|
By Joe Gulick
Avalanche-Journal
Every tradition has to begin somewhere, and Dirk West’s tradition of drawing Southwest Conference football cartoons for The Avalanche-Journal began on Sept. 24, 1964, with this drawing.
It ran on page 2-E of The A-J’s evening edition to illustrate a story about the Texas Tech-Texas game that would be played in Lubbock two days later.
This first effort, which was drawn at the suggestion of then-Executive Sports Editor Burle Pettit, is very different from the style of cartoons Dirk eventually would create. There were no mascots, no word balloons and no humor.
The man on the horse is Tech football coach JT King. Dirk crowned Tech’s King and based the point of the cartoon on his surname.
Texas was the defending national champion and was an 11-point favorite in the game. However, Tech had upset the Mississippi State Bulldogs 21-7 at home the week before, and Tech fans had gotten their hopes up for another victory.

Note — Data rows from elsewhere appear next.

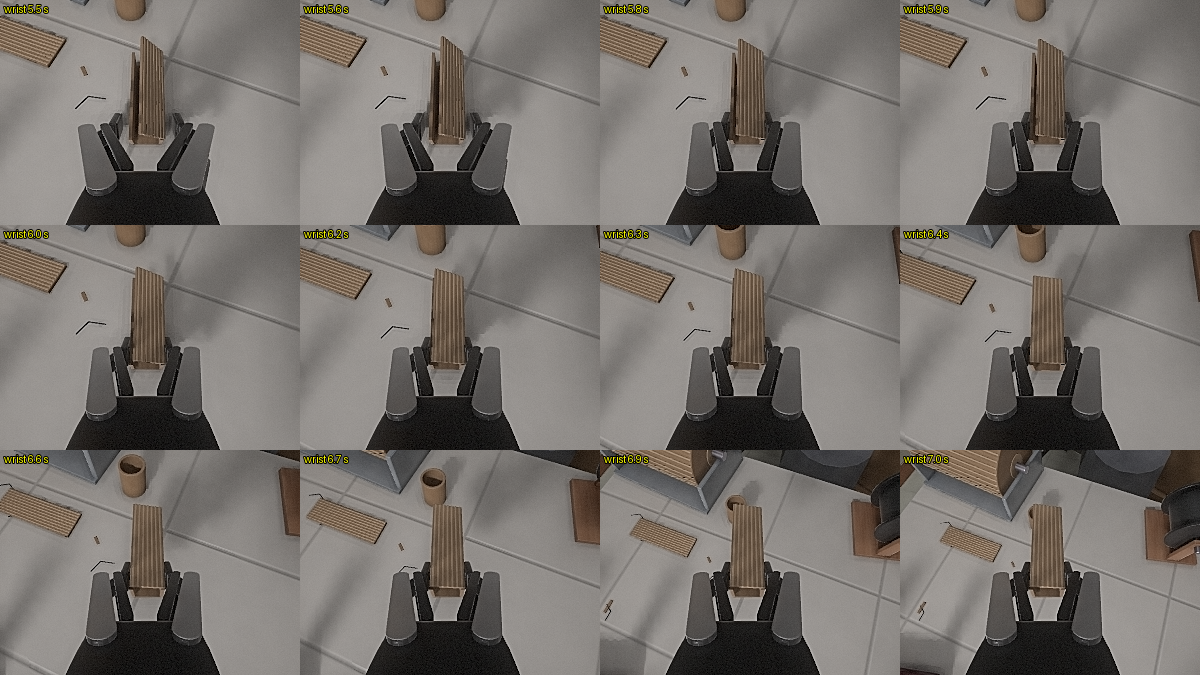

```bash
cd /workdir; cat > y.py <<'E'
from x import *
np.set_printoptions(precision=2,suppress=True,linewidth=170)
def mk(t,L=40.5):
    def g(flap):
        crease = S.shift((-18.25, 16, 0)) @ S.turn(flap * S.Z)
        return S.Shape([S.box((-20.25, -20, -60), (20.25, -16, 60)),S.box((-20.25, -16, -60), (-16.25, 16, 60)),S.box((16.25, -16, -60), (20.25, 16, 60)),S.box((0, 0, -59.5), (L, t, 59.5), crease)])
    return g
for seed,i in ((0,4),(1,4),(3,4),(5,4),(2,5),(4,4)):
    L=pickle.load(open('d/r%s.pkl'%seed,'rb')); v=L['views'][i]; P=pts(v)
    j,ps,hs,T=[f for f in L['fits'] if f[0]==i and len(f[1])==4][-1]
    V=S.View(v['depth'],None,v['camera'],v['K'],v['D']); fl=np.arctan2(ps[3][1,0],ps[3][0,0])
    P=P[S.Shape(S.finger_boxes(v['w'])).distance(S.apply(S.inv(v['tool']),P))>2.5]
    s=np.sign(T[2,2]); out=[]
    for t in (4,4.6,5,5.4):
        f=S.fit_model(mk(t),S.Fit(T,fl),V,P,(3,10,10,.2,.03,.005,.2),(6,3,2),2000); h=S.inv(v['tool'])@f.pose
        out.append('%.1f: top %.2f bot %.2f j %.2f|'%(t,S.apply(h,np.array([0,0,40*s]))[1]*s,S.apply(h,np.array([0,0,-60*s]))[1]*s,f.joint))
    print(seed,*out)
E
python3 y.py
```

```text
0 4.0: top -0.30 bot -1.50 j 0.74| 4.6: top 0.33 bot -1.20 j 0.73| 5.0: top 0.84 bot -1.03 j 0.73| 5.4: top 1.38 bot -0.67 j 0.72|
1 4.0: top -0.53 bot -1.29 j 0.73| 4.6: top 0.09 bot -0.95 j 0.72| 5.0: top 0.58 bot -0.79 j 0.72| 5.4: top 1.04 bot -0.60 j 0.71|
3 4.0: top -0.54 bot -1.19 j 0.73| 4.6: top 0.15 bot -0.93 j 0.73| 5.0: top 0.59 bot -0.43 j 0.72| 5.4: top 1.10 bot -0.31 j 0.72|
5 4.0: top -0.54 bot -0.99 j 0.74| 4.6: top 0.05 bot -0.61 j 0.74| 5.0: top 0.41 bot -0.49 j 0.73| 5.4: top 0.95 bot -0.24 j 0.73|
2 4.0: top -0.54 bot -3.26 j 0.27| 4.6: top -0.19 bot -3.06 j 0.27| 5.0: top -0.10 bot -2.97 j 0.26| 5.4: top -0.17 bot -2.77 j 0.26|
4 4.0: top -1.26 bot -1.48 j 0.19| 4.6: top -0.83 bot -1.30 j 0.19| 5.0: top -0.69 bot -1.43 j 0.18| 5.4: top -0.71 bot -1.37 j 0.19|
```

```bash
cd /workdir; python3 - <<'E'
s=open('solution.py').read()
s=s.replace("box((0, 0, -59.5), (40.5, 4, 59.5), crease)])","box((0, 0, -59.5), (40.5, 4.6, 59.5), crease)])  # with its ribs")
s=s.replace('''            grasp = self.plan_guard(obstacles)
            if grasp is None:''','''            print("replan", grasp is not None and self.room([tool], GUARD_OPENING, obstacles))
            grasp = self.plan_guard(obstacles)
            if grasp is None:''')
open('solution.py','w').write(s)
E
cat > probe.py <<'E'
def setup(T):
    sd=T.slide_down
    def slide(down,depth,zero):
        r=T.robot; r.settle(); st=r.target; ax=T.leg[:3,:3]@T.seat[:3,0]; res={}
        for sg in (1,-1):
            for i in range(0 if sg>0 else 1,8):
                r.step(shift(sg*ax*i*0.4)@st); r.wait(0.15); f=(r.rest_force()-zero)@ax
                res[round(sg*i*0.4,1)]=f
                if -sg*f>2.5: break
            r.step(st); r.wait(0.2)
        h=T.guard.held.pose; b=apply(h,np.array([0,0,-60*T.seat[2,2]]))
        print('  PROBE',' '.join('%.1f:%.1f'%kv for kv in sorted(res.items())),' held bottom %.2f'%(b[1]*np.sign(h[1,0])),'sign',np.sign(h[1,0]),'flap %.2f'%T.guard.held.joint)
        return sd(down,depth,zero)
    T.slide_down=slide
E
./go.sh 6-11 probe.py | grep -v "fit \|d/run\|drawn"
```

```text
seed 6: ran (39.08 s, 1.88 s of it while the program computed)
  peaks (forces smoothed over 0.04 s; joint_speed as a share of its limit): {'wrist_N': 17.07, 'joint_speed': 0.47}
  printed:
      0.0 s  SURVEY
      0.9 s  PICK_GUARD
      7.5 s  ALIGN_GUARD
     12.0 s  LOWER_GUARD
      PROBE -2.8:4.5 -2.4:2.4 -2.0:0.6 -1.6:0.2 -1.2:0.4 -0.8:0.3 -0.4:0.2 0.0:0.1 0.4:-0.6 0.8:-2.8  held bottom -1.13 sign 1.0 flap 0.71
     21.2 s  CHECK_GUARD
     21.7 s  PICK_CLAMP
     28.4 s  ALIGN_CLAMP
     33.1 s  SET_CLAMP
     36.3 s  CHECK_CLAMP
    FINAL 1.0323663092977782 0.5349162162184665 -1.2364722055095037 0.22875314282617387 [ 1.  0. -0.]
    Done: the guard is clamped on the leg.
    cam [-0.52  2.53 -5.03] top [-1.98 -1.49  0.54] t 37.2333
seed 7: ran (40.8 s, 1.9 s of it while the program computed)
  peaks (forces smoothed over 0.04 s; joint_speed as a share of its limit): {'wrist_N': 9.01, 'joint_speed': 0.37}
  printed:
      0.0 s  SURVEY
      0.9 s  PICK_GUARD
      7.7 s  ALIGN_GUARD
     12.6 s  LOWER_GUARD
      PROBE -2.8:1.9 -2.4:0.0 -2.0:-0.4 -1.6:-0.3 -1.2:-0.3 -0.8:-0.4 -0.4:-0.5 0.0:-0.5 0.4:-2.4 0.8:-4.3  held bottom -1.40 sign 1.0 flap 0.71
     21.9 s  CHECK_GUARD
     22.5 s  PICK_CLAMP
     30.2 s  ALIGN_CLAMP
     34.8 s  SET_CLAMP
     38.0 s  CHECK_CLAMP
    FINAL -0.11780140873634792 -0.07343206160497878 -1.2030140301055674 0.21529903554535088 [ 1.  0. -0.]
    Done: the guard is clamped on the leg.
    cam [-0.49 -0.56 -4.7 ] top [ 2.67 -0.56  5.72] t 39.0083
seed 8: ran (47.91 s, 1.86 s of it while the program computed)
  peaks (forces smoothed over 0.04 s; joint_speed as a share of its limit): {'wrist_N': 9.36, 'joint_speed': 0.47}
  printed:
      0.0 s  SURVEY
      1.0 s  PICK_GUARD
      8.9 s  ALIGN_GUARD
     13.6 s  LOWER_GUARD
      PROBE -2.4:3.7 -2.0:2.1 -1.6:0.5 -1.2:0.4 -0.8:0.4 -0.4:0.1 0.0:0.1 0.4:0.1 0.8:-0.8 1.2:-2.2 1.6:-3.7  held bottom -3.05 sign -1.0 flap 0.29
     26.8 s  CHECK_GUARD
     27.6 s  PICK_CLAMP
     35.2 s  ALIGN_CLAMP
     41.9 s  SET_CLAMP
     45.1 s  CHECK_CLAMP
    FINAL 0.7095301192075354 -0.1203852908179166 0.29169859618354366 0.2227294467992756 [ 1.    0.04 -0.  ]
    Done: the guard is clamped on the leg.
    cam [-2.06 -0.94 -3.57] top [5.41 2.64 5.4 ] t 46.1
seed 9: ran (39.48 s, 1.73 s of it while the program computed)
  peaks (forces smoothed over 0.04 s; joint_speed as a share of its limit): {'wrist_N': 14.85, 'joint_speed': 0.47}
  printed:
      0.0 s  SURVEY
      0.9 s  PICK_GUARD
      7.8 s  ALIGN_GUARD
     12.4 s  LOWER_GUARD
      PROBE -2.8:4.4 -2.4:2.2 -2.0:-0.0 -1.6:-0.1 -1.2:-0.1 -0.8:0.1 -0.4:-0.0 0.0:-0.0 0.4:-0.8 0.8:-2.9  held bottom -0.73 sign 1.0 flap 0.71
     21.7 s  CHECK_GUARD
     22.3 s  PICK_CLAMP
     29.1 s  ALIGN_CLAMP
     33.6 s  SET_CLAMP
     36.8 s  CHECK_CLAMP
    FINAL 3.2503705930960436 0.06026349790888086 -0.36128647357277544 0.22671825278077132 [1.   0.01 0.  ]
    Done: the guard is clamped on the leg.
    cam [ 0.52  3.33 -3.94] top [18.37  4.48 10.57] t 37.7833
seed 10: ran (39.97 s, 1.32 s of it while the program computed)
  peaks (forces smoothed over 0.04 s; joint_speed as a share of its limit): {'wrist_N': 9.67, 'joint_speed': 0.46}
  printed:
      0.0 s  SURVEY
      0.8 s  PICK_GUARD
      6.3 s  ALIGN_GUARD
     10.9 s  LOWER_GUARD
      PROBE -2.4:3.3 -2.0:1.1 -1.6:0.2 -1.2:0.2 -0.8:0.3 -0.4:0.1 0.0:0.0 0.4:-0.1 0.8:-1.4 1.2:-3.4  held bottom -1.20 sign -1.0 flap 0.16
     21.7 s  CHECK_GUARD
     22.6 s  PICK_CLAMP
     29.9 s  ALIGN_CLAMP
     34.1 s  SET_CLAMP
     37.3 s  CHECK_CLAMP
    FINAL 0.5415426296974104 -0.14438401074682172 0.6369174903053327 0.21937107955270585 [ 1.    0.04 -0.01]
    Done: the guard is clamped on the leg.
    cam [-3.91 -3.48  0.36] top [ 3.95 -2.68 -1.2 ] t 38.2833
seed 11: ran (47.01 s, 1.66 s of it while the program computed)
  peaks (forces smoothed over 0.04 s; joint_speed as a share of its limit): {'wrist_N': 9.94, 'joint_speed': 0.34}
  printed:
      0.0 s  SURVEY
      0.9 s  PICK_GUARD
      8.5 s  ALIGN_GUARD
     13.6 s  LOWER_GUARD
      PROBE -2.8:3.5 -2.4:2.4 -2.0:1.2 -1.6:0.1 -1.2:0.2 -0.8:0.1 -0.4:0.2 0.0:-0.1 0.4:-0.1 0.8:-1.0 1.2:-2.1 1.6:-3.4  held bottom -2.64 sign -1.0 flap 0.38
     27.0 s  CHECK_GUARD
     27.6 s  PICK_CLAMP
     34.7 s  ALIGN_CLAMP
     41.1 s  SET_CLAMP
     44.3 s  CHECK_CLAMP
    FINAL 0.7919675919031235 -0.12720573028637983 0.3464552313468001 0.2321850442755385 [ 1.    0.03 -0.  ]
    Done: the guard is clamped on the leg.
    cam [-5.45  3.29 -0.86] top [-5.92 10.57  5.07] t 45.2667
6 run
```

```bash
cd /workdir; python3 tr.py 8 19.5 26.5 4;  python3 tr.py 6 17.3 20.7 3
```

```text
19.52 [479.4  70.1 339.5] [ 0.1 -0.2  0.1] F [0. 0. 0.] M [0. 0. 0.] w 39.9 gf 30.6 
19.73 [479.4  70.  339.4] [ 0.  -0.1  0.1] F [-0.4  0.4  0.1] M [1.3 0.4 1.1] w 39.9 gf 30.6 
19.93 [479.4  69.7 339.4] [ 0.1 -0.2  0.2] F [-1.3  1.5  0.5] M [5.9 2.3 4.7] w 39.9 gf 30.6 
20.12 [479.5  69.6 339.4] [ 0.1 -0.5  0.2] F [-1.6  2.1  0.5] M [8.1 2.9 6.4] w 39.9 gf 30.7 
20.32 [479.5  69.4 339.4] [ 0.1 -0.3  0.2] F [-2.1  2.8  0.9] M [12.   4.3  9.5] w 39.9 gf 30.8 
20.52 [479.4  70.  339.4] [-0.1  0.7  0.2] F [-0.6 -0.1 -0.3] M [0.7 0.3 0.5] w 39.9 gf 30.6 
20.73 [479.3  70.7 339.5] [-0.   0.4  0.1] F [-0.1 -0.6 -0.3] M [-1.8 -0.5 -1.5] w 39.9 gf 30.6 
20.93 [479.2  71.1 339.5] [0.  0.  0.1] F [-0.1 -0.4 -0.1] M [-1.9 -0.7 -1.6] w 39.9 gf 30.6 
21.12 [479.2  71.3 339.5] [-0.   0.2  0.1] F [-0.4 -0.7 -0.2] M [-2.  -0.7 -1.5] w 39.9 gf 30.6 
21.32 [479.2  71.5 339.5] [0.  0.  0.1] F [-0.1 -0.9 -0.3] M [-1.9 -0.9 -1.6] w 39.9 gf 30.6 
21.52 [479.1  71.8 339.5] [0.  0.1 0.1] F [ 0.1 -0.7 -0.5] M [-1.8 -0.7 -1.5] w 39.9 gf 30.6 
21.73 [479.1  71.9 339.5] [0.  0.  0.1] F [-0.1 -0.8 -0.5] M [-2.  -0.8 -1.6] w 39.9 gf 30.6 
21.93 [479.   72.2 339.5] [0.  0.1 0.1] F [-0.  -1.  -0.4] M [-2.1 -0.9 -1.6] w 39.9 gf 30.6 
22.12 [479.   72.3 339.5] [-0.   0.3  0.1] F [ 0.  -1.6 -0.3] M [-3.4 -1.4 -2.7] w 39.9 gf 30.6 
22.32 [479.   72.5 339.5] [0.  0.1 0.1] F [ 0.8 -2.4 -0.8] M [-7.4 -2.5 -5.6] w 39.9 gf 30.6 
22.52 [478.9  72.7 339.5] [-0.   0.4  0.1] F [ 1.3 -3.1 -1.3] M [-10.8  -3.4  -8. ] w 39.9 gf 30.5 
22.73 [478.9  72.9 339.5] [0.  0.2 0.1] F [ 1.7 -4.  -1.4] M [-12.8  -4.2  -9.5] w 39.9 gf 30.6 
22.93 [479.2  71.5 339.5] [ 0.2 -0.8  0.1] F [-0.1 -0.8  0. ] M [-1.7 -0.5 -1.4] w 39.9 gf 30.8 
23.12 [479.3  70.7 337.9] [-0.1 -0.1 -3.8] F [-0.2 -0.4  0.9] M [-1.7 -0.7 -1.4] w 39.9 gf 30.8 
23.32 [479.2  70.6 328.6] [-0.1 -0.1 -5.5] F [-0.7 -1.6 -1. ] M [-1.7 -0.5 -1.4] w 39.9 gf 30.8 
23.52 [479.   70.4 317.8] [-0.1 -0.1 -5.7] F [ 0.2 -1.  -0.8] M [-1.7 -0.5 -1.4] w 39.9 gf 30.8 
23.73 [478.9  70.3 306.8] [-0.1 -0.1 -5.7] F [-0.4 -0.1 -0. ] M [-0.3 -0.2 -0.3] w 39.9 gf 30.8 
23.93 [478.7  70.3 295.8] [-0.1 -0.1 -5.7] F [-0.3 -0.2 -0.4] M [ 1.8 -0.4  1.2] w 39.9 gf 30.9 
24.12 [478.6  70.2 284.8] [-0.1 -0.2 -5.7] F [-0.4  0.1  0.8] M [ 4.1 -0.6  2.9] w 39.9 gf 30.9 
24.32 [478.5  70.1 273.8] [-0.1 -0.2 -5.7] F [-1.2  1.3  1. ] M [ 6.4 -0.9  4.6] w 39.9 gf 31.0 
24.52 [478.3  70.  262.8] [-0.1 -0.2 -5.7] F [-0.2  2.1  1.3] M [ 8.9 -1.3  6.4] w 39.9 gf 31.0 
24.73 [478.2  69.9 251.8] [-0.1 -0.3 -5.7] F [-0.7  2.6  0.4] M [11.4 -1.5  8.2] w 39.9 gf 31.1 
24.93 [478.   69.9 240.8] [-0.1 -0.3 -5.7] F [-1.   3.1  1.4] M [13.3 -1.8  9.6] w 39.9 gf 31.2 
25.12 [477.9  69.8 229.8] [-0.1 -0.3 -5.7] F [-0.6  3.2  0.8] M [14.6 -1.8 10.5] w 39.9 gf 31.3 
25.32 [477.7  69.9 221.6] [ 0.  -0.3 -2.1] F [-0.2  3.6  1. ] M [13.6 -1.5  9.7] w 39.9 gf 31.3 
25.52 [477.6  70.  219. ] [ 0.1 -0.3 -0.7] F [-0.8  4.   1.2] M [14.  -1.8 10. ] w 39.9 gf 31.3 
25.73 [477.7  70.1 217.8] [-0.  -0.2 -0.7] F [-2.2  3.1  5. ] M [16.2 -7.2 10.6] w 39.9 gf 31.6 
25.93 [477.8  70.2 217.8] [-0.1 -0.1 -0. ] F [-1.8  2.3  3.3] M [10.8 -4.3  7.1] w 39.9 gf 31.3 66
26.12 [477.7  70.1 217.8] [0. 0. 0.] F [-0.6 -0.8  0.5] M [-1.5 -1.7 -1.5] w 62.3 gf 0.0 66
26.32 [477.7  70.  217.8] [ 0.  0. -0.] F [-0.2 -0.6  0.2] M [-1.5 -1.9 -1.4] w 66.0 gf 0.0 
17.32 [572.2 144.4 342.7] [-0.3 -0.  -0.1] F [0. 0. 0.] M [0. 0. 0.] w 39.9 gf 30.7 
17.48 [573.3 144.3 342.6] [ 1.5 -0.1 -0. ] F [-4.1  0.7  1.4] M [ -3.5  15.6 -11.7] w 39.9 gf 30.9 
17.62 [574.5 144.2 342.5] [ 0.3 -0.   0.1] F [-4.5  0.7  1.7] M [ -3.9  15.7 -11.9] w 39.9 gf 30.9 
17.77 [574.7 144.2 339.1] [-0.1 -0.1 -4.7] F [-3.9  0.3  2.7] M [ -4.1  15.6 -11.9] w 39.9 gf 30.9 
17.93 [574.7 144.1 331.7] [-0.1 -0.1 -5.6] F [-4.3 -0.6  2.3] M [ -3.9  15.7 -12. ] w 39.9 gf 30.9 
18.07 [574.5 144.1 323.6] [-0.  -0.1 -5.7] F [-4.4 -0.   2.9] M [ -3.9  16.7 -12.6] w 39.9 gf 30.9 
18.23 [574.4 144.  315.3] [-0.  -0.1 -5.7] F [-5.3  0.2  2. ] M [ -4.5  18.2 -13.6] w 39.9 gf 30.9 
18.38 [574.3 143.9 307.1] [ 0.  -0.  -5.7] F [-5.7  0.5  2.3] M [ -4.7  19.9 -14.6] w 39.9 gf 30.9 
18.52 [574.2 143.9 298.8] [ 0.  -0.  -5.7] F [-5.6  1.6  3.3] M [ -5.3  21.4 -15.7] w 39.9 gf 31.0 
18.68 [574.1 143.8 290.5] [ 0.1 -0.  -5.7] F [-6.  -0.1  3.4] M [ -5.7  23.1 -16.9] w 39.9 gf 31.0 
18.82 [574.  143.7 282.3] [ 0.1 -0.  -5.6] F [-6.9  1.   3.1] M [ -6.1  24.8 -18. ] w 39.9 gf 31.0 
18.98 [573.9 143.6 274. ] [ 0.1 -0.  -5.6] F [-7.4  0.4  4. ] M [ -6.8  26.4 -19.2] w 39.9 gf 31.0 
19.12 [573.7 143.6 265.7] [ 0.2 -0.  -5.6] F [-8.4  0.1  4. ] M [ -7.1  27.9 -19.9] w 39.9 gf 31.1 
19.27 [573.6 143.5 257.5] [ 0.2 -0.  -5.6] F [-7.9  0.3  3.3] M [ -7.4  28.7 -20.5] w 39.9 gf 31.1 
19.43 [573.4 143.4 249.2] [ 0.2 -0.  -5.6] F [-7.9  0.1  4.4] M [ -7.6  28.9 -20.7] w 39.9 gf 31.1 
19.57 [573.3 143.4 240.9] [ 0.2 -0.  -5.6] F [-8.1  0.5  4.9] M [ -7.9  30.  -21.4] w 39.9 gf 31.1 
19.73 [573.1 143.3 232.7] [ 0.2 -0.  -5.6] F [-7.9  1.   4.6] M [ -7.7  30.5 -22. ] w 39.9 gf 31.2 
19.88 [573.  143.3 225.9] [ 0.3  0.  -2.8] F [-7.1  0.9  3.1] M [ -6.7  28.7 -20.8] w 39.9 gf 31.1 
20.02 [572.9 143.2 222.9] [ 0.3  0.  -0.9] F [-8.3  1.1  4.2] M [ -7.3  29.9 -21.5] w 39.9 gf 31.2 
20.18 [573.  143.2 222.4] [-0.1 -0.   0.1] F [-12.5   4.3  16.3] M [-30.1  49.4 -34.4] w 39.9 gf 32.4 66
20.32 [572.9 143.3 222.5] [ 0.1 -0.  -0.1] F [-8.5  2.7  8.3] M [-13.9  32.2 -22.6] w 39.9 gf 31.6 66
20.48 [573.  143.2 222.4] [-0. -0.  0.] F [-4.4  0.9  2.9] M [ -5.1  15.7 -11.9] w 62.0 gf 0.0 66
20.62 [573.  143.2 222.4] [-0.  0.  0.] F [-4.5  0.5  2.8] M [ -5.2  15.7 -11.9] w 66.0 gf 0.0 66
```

The night game drew a crowd of 47,100 fans, and Pettit reported in his game story the next day that an estimated 1.5 inches of rain fell between 7:30 p.m. and 9:45 p.m. It was a bleak night all around, and the Longhorns took a 23-0 victory home to Austin.
Pettit is now The A-J’s editor emeritus, and I invited him to contribute his recollections about Dirk’s sports cartooning debut. He took me up on it, and his weekly column today on Page A13 has a Burle’s-eye view of how it all happened.